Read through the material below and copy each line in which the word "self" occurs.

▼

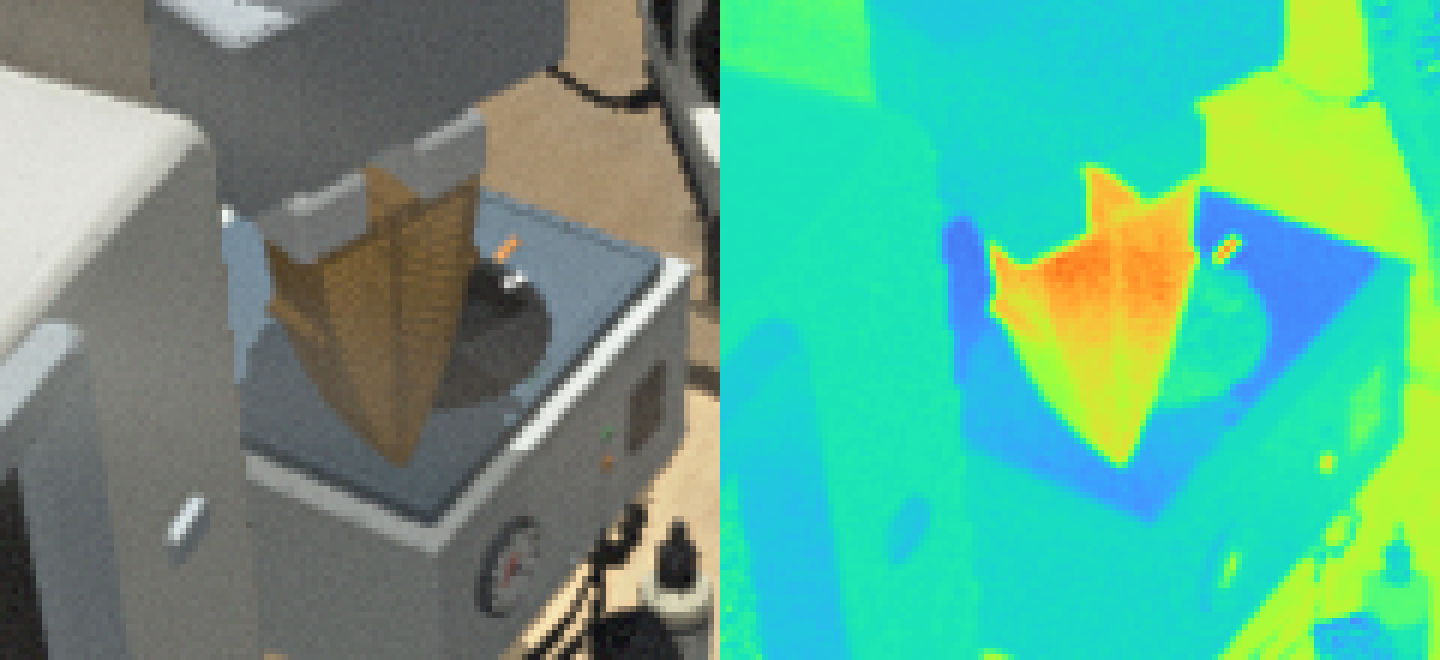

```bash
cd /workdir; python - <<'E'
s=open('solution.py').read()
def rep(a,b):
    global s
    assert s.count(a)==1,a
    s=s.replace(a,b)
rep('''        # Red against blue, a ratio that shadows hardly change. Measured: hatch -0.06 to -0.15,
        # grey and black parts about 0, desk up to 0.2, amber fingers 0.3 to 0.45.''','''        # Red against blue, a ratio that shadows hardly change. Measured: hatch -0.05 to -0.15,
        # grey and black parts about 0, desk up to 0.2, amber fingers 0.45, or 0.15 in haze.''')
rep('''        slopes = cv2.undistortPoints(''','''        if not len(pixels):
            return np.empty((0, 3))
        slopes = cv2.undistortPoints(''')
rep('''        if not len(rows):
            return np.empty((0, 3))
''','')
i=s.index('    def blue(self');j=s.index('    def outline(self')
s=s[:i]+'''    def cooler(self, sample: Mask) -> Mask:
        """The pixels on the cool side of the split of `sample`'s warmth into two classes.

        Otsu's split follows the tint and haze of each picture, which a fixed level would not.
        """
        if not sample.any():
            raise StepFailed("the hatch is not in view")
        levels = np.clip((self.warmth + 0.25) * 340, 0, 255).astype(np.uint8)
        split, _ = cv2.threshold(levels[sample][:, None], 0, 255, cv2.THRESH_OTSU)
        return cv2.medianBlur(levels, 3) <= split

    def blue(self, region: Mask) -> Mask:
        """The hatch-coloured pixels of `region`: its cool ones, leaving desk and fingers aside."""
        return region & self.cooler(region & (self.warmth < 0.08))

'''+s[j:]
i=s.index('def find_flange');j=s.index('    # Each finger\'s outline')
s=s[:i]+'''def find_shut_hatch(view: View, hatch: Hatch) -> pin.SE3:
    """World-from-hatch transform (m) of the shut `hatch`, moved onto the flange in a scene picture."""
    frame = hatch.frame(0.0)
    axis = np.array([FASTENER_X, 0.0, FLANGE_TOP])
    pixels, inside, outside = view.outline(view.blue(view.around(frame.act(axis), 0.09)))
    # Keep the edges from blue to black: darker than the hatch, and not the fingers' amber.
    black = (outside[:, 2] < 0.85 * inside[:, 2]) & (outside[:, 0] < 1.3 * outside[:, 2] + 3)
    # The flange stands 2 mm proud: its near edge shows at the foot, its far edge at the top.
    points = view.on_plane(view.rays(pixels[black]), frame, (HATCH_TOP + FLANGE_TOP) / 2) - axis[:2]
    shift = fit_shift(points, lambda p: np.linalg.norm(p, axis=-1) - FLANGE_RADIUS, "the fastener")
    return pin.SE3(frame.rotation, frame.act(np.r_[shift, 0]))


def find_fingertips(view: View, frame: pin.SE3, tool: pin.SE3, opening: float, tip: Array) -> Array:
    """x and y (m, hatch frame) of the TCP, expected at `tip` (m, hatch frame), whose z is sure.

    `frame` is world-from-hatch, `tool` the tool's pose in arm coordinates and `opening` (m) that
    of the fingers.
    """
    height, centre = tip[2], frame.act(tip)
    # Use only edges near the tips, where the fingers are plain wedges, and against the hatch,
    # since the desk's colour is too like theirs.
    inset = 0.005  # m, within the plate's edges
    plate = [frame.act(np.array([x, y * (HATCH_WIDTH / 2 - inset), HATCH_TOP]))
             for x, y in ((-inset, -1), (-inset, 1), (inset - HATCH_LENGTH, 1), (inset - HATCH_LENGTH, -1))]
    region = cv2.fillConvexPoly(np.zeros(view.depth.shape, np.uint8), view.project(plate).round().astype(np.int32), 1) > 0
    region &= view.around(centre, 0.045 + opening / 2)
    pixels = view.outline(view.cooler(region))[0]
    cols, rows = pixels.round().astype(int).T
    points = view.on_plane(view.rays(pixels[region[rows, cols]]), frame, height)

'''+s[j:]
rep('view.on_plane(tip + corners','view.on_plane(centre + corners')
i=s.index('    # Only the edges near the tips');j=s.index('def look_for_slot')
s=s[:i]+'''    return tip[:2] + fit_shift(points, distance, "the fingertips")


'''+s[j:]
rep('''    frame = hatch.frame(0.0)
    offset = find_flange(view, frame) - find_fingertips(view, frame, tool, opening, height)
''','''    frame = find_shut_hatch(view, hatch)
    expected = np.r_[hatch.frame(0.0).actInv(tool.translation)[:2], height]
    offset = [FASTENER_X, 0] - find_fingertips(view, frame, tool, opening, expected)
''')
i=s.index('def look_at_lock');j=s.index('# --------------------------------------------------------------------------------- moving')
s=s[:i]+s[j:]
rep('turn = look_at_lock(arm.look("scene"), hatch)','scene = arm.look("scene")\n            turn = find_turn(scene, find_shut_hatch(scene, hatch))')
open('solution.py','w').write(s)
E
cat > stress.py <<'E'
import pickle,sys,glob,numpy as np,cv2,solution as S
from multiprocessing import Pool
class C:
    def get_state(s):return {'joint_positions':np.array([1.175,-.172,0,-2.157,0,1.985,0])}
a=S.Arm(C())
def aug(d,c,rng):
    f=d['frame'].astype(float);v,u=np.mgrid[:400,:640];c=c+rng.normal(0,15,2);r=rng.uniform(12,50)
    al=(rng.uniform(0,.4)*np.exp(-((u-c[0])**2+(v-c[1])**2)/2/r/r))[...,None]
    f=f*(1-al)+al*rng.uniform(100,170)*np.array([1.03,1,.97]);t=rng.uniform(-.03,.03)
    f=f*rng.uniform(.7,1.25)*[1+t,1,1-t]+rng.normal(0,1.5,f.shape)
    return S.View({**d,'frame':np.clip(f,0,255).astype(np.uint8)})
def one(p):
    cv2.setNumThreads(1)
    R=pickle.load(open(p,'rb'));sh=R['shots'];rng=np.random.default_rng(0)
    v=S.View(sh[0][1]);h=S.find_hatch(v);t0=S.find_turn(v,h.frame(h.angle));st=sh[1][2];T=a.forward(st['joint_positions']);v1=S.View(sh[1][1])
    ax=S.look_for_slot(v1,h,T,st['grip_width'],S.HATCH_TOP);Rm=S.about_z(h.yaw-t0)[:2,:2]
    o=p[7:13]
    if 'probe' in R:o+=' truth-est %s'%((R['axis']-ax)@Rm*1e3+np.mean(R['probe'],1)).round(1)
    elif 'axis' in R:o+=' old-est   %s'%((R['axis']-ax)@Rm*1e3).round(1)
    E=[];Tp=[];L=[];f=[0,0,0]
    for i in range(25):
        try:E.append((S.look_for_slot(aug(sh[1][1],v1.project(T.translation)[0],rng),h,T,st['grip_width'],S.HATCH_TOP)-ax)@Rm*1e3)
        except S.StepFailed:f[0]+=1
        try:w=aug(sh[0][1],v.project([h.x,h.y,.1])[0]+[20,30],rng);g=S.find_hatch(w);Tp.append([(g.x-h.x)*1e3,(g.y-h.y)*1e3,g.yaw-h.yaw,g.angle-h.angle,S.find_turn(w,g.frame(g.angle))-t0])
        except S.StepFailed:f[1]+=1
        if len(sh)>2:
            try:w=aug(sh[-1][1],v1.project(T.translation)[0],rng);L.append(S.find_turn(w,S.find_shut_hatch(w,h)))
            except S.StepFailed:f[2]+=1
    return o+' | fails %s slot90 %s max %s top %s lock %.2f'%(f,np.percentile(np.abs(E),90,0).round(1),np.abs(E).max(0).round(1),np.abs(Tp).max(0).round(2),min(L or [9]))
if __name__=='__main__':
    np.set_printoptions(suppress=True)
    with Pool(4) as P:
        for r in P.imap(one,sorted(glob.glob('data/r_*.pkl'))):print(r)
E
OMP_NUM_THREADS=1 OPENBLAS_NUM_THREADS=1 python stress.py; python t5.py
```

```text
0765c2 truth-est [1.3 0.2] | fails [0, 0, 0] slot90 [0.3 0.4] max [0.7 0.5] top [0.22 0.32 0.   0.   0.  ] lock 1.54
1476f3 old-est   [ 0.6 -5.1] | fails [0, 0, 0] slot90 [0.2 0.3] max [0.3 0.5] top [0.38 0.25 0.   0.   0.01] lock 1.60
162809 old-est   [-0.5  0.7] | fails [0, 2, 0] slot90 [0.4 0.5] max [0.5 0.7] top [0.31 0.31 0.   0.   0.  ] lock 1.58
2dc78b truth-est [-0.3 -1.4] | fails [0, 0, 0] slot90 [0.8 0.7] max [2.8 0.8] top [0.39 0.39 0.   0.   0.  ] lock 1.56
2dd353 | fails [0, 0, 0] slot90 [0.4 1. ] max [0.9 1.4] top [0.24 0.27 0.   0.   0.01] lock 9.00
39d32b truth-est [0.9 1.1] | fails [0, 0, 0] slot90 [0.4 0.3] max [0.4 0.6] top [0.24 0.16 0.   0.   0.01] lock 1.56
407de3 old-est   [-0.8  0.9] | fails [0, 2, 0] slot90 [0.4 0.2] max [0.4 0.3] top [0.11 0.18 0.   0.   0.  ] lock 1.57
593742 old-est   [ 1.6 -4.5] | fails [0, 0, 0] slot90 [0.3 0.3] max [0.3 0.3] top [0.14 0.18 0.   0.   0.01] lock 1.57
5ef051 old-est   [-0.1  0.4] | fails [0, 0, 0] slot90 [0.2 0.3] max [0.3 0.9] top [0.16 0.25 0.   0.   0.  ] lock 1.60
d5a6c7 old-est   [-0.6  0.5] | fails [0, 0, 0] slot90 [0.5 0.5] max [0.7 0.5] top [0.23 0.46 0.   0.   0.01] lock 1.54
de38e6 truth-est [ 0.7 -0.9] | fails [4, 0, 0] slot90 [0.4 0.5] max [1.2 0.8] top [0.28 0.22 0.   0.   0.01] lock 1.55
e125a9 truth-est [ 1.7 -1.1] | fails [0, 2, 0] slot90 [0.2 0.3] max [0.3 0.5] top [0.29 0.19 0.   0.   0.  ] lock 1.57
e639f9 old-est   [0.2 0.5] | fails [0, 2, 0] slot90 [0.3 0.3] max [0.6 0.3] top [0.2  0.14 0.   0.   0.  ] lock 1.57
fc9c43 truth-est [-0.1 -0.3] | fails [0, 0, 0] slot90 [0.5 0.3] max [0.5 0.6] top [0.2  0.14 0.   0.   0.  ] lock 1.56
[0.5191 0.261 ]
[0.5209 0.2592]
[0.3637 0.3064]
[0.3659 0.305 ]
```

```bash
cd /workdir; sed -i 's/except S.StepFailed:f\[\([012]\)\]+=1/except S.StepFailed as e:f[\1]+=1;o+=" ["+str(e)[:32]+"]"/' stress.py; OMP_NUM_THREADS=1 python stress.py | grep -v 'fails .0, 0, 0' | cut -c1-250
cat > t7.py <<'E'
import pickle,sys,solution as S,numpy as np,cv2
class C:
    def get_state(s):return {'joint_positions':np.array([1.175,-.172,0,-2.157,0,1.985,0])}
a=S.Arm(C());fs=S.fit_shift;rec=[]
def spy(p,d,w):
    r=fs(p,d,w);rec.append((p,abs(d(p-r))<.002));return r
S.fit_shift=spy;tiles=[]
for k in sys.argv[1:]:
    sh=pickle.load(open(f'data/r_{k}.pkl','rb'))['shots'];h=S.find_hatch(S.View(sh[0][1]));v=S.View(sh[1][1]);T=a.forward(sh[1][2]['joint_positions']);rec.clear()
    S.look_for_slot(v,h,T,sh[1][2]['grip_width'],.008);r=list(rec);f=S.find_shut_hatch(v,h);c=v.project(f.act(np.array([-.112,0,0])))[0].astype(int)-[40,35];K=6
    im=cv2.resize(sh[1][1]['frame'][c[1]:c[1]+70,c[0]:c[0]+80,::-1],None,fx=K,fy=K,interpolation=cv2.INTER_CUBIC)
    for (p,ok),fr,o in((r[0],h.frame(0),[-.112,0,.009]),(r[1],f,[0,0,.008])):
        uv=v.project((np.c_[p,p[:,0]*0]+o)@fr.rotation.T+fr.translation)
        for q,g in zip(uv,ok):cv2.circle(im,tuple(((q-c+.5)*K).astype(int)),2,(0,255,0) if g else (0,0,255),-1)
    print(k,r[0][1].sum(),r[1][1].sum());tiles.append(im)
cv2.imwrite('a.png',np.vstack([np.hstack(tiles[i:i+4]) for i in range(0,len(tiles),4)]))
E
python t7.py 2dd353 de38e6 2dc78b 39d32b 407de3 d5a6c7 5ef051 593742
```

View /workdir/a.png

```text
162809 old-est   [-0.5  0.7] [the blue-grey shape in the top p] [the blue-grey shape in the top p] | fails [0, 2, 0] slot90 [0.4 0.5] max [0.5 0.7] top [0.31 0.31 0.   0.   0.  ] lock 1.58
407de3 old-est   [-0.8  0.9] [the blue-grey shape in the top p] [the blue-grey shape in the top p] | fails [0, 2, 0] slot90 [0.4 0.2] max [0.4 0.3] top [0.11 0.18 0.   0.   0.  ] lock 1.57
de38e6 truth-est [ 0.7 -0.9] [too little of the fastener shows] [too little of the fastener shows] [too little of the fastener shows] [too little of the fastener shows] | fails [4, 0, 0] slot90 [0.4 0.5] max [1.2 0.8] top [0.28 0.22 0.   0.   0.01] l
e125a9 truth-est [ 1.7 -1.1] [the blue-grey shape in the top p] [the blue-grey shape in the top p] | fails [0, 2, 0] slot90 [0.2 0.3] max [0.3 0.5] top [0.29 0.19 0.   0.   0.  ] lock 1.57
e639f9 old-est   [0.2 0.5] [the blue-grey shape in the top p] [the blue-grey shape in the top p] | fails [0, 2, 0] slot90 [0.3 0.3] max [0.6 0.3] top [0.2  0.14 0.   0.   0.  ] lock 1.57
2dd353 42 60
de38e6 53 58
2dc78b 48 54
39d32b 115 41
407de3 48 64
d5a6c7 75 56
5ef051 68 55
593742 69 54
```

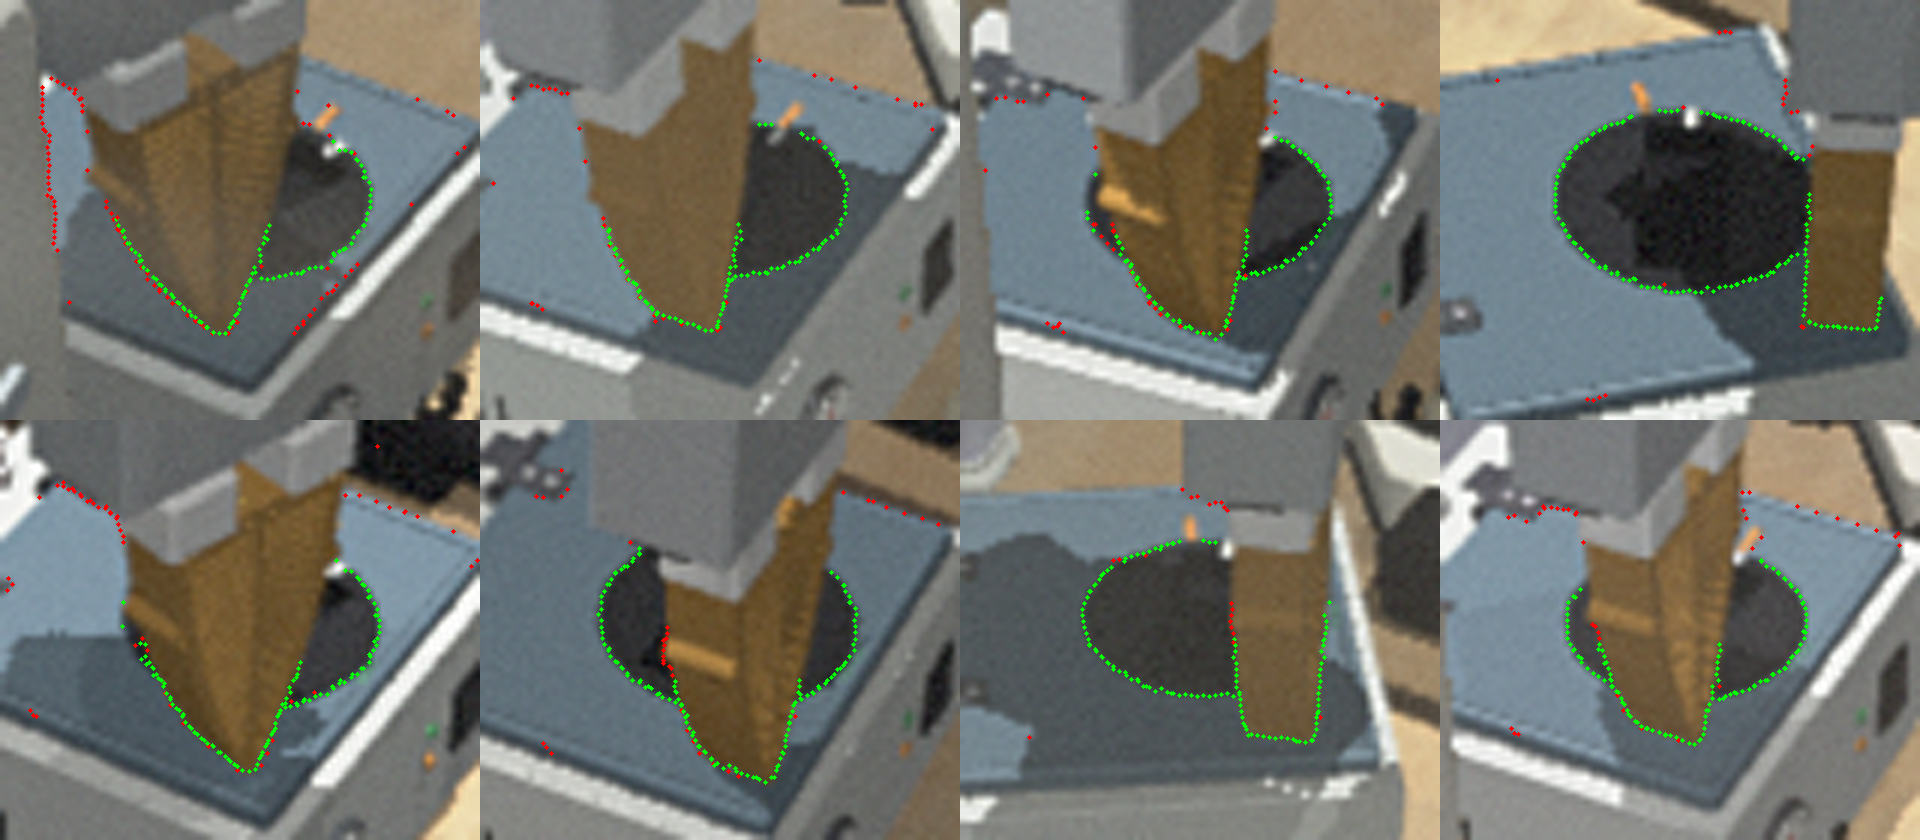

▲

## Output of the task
i=s.index('    def blue(self');j=s.index('    def outline(self')
s=s[:i]+'''    def cooler(self, sample: Mask) -> Mask:
        levels = np.clip((self.warmth + 0.25) * 340, 0, 255).astype(np.uint8)
    def blue(self, region: Mask) -> Mask:
        return region & self.cooler(region & (self.warmth < 0.08))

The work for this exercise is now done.